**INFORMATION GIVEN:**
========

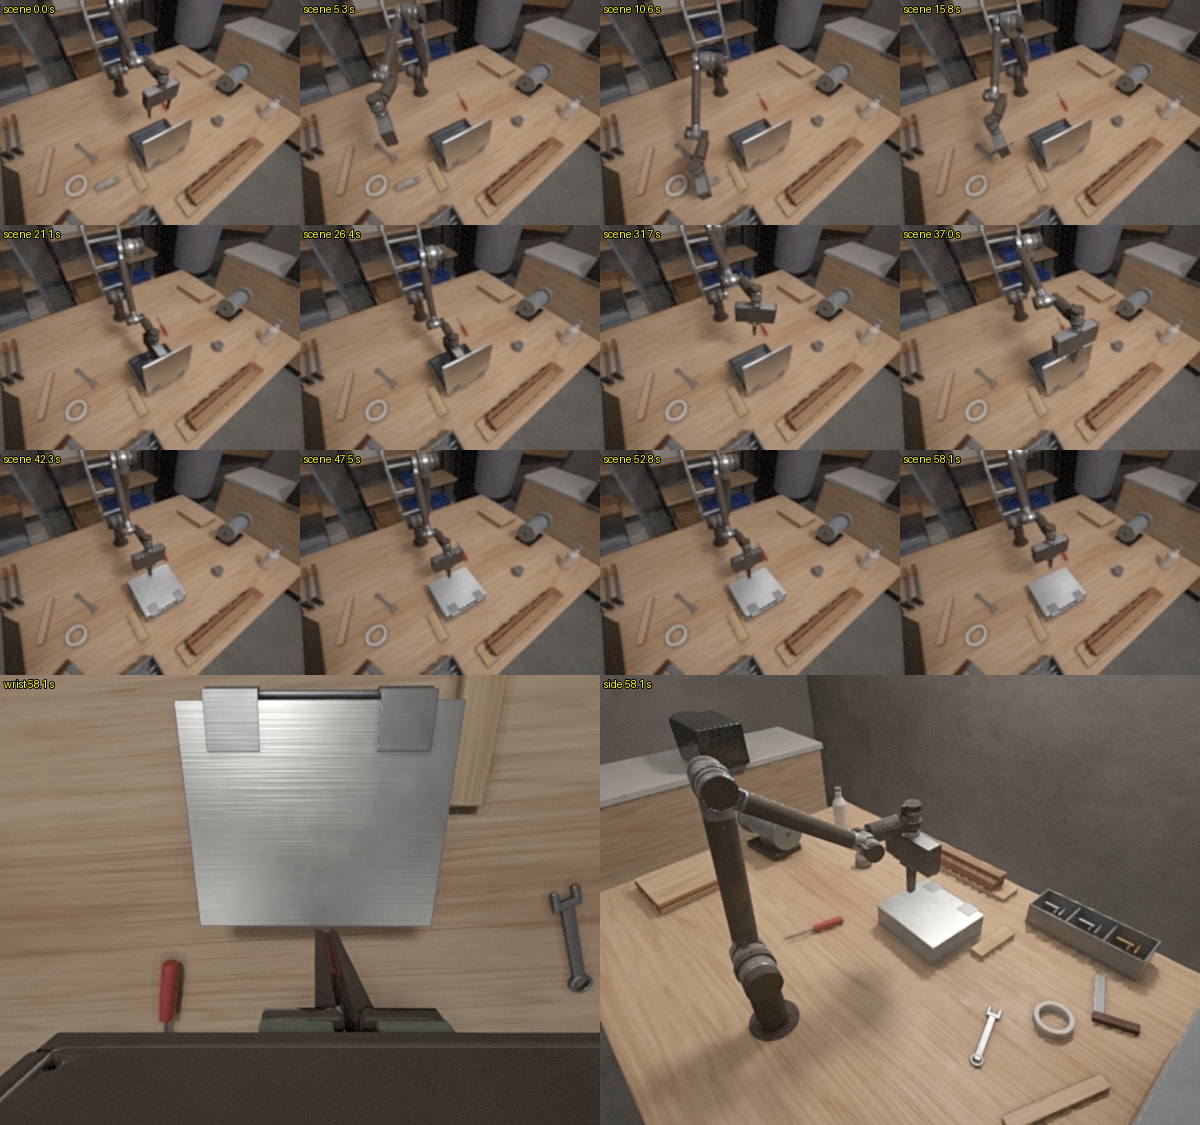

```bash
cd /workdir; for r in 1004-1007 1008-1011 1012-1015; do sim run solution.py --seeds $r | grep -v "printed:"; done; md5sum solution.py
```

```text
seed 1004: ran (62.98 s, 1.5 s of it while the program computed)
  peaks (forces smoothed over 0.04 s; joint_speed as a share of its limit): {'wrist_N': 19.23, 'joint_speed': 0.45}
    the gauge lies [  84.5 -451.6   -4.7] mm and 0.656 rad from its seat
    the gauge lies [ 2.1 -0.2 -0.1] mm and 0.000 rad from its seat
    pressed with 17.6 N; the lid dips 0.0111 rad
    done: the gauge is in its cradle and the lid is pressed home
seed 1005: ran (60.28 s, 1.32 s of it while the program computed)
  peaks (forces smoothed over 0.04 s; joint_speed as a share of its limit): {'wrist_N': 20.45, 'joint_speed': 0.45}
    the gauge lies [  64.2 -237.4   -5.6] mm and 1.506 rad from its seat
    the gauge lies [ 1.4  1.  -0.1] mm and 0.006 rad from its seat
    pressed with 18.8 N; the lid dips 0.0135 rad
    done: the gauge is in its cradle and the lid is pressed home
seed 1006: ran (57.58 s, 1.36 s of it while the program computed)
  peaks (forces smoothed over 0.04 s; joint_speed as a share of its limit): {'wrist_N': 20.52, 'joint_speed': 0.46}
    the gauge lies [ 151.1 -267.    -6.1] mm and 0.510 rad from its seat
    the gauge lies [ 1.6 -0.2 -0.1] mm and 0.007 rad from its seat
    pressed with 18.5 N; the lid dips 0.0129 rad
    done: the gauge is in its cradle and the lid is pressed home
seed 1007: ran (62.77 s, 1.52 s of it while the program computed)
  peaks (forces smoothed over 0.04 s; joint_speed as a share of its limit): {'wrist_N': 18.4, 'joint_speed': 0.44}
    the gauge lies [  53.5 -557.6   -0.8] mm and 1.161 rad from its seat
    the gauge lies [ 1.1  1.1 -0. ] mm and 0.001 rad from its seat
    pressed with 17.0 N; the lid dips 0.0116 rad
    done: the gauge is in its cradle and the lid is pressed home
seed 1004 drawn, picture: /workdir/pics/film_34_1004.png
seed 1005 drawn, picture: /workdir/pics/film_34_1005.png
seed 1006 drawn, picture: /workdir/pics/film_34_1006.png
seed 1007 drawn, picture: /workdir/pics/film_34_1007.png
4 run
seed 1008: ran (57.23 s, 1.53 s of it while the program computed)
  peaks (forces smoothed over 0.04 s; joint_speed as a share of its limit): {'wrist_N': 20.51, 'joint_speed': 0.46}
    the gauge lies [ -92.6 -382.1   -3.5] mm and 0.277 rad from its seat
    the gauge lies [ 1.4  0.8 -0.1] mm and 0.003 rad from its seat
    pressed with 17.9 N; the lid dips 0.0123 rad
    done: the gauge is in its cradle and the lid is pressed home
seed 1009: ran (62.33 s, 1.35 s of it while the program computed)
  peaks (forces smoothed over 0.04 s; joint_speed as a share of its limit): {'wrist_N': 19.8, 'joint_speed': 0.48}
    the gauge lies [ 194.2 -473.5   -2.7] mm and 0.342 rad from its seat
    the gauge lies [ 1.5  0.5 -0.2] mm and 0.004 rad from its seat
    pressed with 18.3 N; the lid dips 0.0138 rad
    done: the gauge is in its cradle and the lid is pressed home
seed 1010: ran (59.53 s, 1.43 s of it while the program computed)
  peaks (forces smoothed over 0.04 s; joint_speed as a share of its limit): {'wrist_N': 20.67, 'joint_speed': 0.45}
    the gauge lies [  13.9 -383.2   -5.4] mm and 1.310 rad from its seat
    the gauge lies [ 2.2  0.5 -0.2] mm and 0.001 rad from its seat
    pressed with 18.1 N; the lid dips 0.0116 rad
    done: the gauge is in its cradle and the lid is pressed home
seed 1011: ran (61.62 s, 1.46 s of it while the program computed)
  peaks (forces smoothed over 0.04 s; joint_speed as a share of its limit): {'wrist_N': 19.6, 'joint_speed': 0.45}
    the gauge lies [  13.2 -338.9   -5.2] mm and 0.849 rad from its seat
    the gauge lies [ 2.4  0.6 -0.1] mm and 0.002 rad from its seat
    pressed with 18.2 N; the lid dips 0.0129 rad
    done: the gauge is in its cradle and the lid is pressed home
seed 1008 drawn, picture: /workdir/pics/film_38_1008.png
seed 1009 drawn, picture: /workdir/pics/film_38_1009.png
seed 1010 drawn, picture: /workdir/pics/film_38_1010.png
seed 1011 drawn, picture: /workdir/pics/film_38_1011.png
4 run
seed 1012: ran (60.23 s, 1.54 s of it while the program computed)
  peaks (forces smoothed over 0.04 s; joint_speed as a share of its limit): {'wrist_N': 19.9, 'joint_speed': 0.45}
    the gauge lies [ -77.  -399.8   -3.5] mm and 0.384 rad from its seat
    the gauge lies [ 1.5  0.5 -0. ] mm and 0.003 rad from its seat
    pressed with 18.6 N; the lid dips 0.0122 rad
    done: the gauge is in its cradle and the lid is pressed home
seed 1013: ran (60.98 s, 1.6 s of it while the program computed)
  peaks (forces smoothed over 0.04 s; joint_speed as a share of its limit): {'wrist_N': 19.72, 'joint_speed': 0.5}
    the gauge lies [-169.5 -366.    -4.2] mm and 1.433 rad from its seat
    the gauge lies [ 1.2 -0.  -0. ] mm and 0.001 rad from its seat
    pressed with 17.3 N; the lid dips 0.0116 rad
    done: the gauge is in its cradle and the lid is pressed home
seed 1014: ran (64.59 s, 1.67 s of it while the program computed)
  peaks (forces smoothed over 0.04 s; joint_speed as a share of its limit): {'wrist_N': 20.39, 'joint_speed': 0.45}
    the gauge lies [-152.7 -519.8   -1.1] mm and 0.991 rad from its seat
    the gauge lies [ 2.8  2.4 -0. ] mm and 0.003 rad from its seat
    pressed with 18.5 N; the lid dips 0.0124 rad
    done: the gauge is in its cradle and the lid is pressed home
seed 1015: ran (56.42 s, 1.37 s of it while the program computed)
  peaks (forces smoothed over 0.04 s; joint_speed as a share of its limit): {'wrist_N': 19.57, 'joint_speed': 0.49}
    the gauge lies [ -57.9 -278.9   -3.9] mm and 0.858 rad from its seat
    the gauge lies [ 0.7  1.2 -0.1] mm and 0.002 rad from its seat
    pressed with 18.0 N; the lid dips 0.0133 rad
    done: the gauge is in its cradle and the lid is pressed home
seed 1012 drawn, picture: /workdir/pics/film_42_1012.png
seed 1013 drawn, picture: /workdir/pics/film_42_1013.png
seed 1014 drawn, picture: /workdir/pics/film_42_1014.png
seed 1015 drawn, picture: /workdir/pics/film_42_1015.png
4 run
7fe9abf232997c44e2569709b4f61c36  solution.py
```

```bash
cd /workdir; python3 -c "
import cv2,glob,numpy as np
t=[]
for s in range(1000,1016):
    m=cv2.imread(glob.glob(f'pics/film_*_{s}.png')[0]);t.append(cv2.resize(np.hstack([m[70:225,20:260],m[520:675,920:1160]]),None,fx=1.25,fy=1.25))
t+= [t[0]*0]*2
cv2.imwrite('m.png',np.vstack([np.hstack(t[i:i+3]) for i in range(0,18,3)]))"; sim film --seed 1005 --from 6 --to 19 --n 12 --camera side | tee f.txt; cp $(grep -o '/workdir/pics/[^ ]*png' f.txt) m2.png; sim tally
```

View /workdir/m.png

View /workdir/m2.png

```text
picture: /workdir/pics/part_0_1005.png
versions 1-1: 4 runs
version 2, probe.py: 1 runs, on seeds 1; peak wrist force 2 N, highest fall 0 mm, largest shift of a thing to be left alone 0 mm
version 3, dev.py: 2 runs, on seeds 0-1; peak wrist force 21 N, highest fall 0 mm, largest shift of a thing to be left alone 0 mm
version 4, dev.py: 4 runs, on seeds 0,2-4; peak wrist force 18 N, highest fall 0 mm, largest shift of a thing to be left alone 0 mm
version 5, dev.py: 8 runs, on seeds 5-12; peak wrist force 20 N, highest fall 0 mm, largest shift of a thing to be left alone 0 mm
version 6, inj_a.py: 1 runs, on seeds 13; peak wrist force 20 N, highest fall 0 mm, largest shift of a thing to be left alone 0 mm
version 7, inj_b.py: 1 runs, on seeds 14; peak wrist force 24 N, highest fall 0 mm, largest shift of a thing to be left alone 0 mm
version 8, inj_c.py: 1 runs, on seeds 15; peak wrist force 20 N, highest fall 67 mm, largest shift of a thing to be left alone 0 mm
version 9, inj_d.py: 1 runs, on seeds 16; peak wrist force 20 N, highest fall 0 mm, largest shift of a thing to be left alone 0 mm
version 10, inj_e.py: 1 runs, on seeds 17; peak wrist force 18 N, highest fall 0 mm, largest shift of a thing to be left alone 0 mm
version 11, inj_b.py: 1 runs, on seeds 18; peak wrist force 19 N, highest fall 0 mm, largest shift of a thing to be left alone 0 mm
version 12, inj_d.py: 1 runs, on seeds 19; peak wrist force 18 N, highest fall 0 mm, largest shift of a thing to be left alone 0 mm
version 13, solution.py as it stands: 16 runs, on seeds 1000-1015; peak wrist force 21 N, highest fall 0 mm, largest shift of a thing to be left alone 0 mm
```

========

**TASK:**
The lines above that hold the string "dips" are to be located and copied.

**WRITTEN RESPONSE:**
    pressed with 17.6 N; the lid dips 0.0111 rad
    pressed with 18.8 N; the lid dips 0.0135 rad
    pressed with 18.5 N; the lid dips 0.0129 rad
    pressed with 17.0 N; the lid dips 0.0116 rad
    pressed with 17.9 N; the lid dips 0.0123 rad
    pressed with 18.3 N; the lid dips 0.0138 rad
    pressed with 18.1 N; the lid dips 0.0116 rad
    pressed with 18.2 N; the lid dips 0.0129 rad
    pressed with 18.6 N; the lid dips 0.0122 rad
    pressed with 17.3 N; the lid dips 0.0116 rad
    pressed with 18.5 N; the lid dips 0.0124 rad
    pressed with 18.0 N; the lid dips 0.0133 rad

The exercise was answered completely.